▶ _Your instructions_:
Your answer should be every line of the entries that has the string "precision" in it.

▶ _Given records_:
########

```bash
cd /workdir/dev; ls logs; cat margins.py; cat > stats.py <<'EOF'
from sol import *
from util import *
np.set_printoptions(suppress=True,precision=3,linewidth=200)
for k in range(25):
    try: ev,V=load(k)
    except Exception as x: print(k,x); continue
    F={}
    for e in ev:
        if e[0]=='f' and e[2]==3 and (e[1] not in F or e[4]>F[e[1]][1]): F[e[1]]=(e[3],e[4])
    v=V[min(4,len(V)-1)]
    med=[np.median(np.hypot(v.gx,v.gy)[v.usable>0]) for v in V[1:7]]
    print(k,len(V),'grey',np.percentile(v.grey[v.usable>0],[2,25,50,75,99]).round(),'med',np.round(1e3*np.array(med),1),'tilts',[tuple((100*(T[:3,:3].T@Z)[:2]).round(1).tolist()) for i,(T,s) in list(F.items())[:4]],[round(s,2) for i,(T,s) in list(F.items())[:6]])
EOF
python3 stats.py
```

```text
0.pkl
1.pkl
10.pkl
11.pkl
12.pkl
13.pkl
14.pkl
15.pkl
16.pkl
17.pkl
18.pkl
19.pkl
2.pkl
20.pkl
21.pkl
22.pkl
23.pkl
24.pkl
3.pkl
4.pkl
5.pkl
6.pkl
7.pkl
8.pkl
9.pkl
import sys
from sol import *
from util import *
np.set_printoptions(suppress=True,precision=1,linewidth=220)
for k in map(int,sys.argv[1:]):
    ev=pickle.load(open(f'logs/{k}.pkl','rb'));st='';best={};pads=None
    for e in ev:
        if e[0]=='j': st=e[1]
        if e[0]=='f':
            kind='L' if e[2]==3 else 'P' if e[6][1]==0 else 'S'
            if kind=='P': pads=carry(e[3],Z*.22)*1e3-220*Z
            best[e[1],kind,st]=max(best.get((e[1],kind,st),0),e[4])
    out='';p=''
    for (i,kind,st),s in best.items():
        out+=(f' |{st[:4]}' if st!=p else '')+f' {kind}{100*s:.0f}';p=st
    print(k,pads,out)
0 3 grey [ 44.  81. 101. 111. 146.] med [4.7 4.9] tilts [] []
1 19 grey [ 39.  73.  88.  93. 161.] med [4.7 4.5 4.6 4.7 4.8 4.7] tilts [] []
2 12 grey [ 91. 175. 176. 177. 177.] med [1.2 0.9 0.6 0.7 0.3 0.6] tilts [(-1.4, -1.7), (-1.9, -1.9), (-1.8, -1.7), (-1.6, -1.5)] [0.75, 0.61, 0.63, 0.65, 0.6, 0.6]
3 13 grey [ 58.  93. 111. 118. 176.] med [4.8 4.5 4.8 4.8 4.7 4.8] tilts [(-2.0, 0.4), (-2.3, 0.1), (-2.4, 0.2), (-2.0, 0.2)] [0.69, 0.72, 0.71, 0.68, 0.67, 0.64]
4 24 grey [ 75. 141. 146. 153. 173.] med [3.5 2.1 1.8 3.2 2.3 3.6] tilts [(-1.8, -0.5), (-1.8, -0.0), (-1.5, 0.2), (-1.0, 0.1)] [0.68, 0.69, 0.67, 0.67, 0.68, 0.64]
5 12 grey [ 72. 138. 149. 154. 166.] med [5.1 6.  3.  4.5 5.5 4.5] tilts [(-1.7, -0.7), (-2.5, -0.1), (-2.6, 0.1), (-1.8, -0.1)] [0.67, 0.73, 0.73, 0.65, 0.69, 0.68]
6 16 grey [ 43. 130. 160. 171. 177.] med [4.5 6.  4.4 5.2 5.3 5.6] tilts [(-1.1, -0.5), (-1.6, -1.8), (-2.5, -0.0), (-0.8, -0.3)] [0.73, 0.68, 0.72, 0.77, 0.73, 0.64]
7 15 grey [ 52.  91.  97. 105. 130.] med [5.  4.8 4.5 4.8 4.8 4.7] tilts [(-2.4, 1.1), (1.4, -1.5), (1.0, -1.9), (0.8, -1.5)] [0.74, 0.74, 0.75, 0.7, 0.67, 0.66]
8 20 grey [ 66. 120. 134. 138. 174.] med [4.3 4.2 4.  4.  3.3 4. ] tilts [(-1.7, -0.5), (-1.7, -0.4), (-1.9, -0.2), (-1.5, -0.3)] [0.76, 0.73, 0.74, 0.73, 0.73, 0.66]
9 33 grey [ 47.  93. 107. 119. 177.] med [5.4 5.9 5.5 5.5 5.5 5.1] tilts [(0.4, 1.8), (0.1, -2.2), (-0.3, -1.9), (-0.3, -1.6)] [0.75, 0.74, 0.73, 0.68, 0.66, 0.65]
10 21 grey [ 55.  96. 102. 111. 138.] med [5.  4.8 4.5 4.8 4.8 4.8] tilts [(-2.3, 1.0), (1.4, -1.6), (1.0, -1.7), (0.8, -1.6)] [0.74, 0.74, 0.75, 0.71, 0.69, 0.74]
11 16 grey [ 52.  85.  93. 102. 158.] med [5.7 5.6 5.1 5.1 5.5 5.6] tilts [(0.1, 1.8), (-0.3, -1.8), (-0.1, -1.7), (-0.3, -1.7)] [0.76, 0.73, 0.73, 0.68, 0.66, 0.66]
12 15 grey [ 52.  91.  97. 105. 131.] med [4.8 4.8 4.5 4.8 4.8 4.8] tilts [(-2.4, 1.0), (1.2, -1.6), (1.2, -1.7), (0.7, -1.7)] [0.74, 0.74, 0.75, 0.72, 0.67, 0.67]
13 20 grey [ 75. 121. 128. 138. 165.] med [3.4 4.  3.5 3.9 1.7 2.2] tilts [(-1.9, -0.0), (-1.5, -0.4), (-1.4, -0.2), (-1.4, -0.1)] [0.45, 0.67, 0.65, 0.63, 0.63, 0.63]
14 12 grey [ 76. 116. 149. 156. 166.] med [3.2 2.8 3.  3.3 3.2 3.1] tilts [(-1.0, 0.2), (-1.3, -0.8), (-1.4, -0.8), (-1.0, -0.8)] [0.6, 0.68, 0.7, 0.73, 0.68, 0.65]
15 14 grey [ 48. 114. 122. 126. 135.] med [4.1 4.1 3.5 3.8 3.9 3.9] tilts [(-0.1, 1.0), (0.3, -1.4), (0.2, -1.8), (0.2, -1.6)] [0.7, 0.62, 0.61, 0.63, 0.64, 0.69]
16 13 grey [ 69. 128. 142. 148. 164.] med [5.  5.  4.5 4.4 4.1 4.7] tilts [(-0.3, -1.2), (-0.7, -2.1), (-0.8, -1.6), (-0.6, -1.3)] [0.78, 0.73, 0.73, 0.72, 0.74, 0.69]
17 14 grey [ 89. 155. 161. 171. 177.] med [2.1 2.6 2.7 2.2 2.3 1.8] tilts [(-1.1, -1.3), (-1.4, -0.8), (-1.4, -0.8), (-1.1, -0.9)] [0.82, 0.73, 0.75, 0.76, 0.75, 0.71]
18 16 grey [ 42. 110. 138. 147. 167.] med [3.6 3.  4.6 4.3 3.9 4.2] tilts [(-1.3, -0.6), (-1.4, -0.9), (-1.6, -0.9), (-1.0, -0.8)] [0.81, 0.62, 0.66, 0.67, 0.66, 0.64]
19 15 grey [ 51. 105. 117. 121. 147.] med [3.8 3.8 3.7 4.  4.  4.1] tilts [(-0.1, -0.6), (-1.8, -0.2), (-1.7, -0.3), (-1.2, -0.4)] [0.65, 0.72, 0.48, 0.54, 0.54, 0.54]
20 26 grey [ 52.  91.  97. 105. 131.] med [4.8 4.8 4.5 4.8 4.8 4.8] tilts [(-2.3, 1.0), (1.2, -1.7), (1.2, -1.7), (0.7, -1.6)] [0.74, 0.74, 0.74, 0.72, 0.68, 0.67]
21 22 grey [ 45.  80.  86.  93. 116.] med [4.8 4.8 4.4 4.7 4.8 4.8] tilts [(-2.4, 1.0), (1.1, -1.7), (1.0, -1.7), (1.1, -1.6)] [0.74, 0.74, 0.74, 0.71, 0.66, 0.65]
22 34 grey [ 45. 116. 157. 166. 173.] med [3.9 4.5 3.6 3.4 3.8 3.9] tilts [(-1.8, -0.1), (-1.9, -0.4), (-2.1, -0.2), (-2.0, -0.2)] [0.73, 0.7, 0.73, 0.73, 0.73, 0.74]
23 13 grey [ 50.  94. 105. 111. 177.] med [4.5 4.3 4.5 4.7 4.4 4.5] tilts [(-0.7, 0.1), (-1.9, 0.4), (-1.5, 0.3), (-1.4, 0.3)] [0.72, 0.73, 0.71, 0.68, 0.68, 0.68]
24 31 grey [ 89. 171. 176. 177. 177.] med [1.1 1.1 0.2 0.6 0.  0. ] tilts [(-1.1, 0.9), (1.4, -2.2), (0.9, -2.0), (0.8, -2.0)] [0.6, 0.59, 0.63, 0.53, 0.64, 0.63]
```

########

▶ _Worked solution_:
np.set_printoptions(suppress=True,precision=3,linewidth=200)
np.set_printoptions(suppress=True,precision=1,linewidth=220)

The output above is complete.